C’est que, malgré la vivacité de sa polémique, tous admettaient que la passion de cet homme rare ne lui faisait jamais perdre le sens de la vérité, et que cette passion était le patriotisme dans toute sa pureté. Patriotisme ardent et sage à la fois. Quand il préconisait l’audace et la fermeté, on savait qu’il avait mesuré les bornes exactes de l’imprudence.

Sa liberté d’esprit était entière. Les hommes d’État qu’il combattait d’ordinaire adoptaient-ils une attitude qu’il estimait conforme à la justice et au bon sens ? Il le leur disait sans détours. Et personne ne doutait de ses desseins.
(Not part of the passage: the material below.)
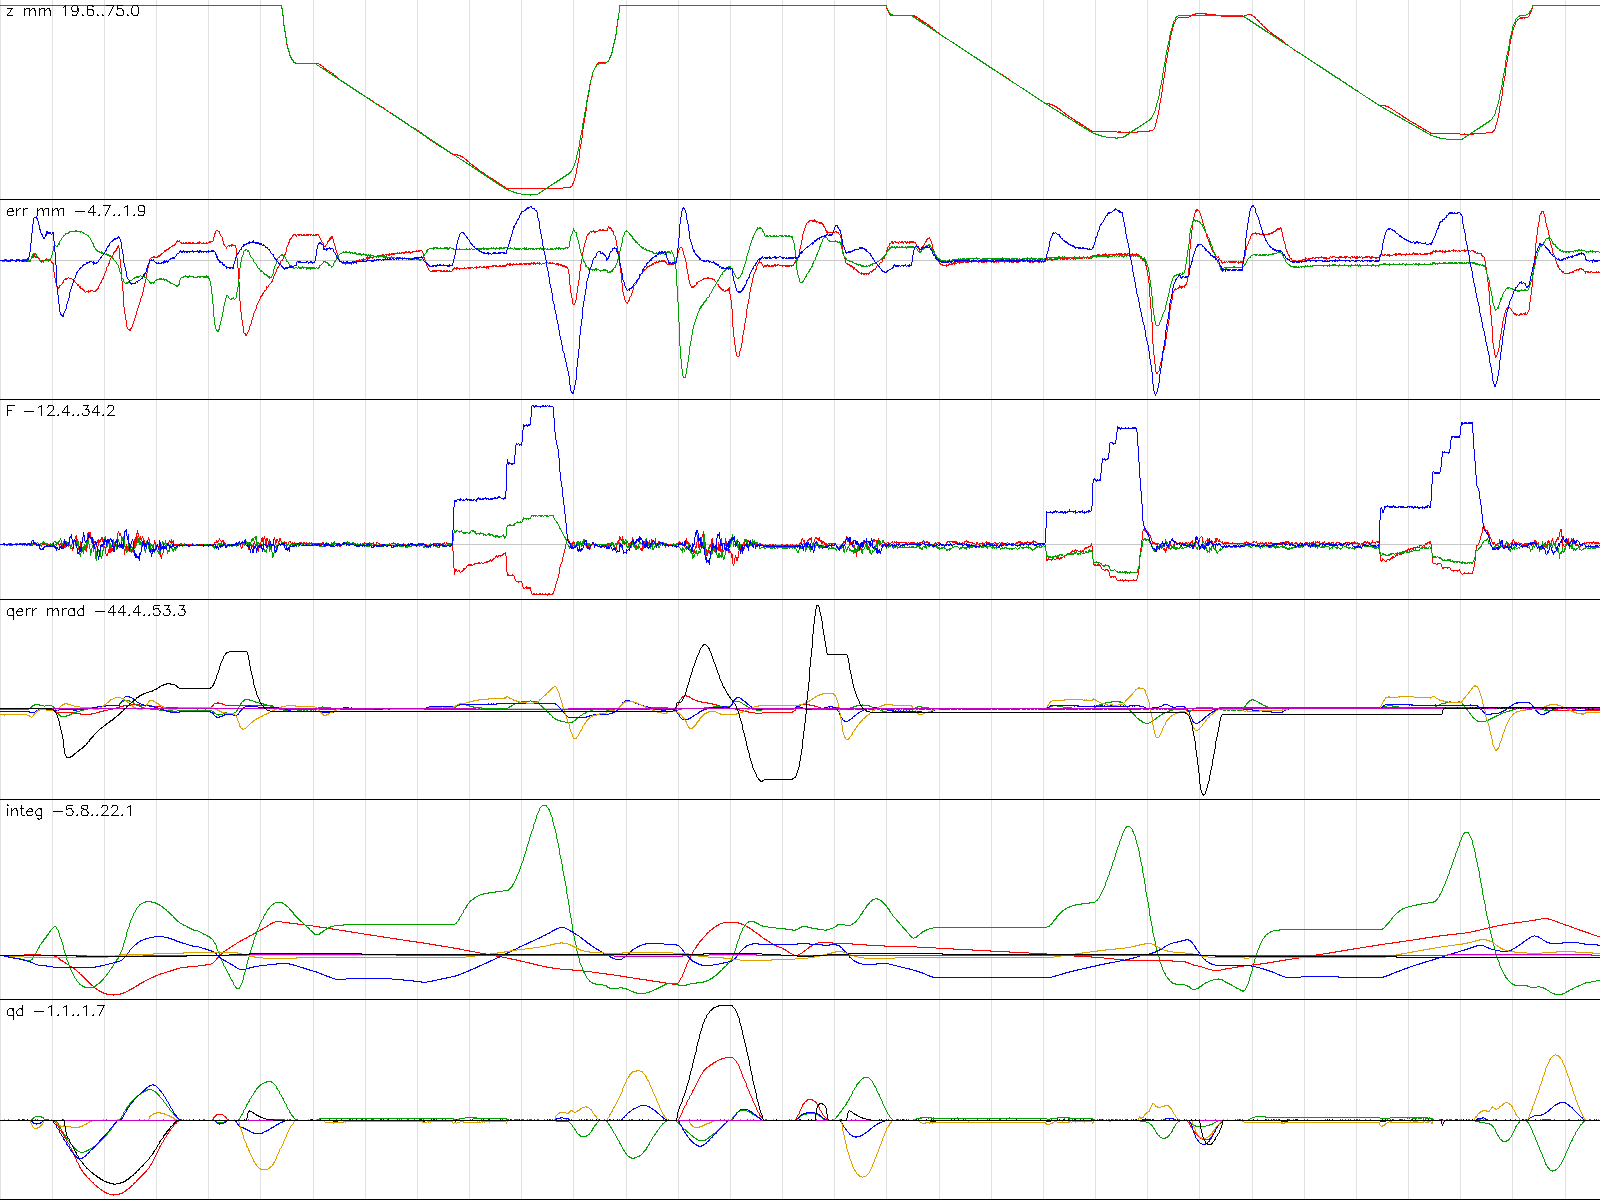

Ceux-ci étaient clairs, comme son style : maintenir l’autorité de l’État, la sécurité de la Patrie, faire disparaître les causes de rancunes, de déchirements, combattre tout ce qui est faiblesse, abandon, renoncement par veulerie, défendre en toutes circonstances ce qui est correct, légitime, juste, n’avoir d’autre habileté que la bonne foi et la sincérité, détester l’aveuglement volontaire, ne rien dire enfin qu’avec sérénité et bonne grâce.

De telles convictions lui conféraient la vertu qui place le journaliste au premier rang de la vie politique : l’impartialité.
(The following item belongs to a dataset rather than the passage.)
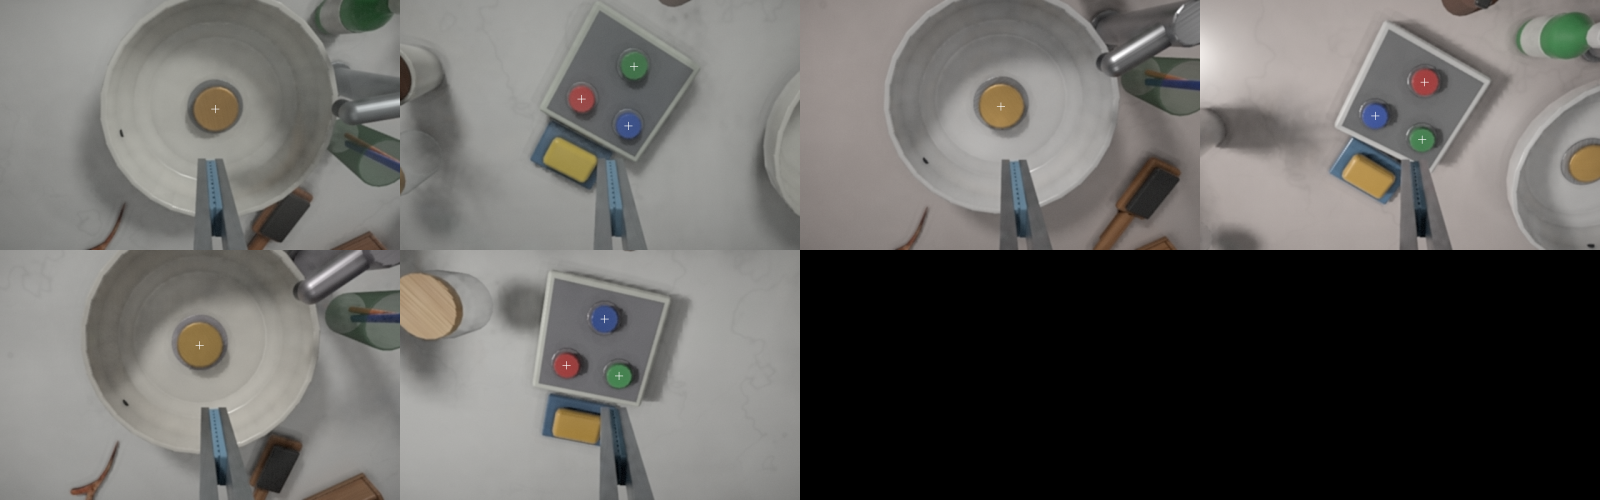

André Chaumeix terminait son discours de réception à l’Académie Française en racontant l’histoire du bouquet de fleurs que Clemenceau, auquel il succédait sous la coupole, avait reçu d’un soldat dans les tranchées de Champagne, et qu’il avait conservé pour qu’on le mît dans son cercueil.

Ce récit admirable de simplicité et d’émotion contenue nous donne la mesure de l’écrivain qui ajoutait : « Dans ces petites fleurs de France, depuis longtemps séchées, se trouvaient rassemblés les symboles immortels de tout ce qu’avait aimé le vieillard puissant qui mourait, de tout ce qui domine et élève la condition humaine : la terre natale, l’héroïsme et la poésie. »

Ce sont ces mêmes symboles qui font cortège à la mémoire d’André Chaumeix : il n’a vécu que pour les aimer et pour nous enseigner cet amour. Puisse notre fidélité à son souvenir rester digne de la grande leçon qu’il nous a donnée.